In Malaysia, UMNO ruled from independence in 1957 until its unexpected toppling in 2018. It maintained its grip on power by exploiting racial fissures, delivering affirmative action for Malays and making rapid if uneven progress on economic development as crony capitalism boomed. UMNO was only ousted because of an unusual, and evidently unsustainable, coalition between Mr Mahathir and Mr Anwar’s multi-ethnic allies, who shared a loathing for the rampant graft on Mr Najib’s watch.

But even as he led the most diverse cabinet that Malaysia has ever seen, Mr Mahathir, a former UMNO stalwart, would not disavow his hardened racial views on the need to protect and prioritise the numerically dominant Malays. More importantly, his government faced a backlash from Malay voters, losing a string of by-elections, as UMNO and its Islamist partners in opposition, PAS, stoked racial and religious tensions.

Now UMNO has in effect overturned its 2018 election defeat by becoming the biggest bloc in the coalition led by Mr Muhyiddin, a Malay nationalist who broke from the party in 2016. This is a disturbing setback. Even while Mr Mahathir’s coalition bickered over the leadership transition, it pushed for more accountable government, scaled back wasteful infrastructure projects and scrapped some authoritarian laws. Now, within hours of the old guard returning, civil society activists protesting against the power grab have already found themselves under investigation from the police for possible sedition.
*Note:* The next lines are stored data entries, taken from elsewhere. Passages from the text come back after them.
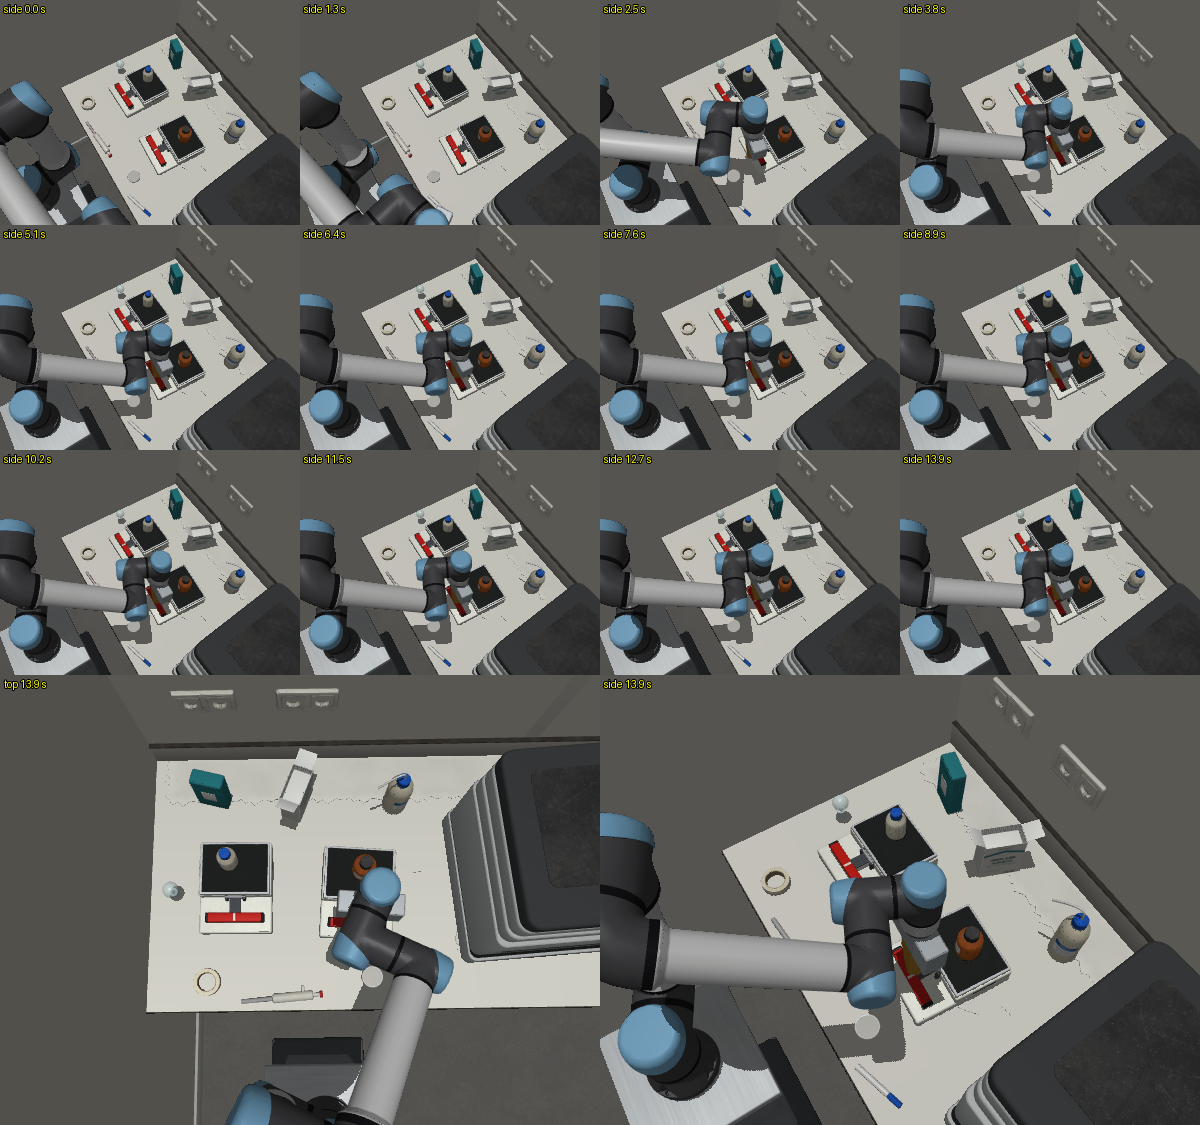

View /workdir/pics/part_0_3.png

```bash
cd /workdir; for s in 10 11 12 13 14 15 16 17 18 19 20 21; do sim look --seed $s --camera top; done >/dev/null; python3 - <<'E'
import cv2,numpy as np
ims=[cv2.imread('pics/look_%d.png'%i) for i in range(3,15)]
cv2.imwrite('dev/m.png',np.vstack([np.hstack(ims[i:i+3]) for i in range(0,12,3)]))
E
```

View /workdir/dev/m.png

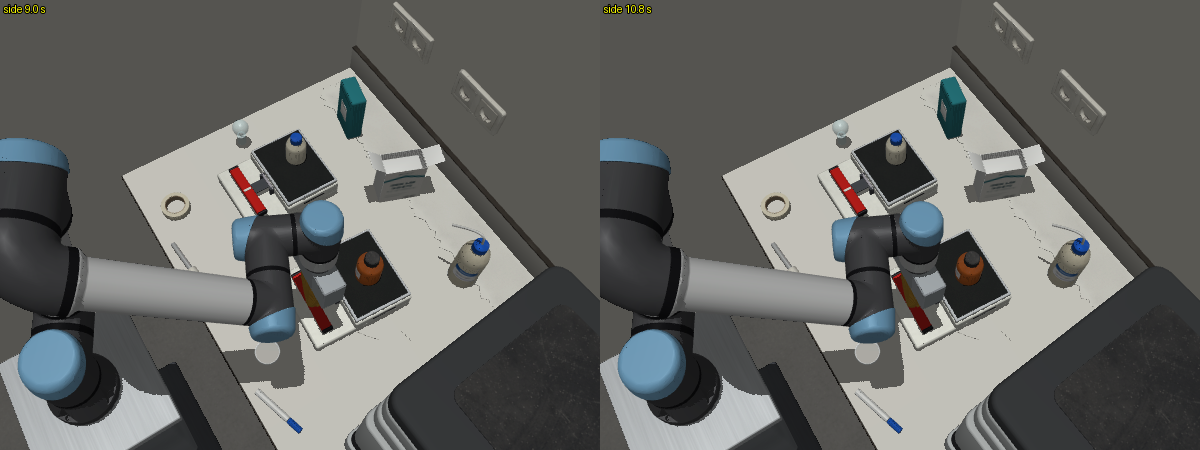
All is not yet lost. Allies of Mr Mahathir and Mr Anwar question whether Mr Muhyiddin truly has majority support in parliament. The last government fell because of backroom machinations, not a coup. Malaysian voters, who in 2018 turfed out a sitting government for the first time, will have their say again at the next election, which is due by 2023.But it is clear that the dream of a post-racial Malaysia — “Truly Asia”, as the tourism adverts used to say — remains a dream.

South-east Asia once again finds itself on the frontline of competition between great powers, with the US and China vying for dominance. Yet Malaysia and some of its most important neighbours are turning inwards as they replay past struggles. Given the scale of the problems they have been bequeathed, they are unlikely to resolve them any time soon. Still, at least the people of Malaysia, Indonesia and Myanmar have more say in their futures than perhaps at any time in their history. There is much to fight for in these unfinished nations.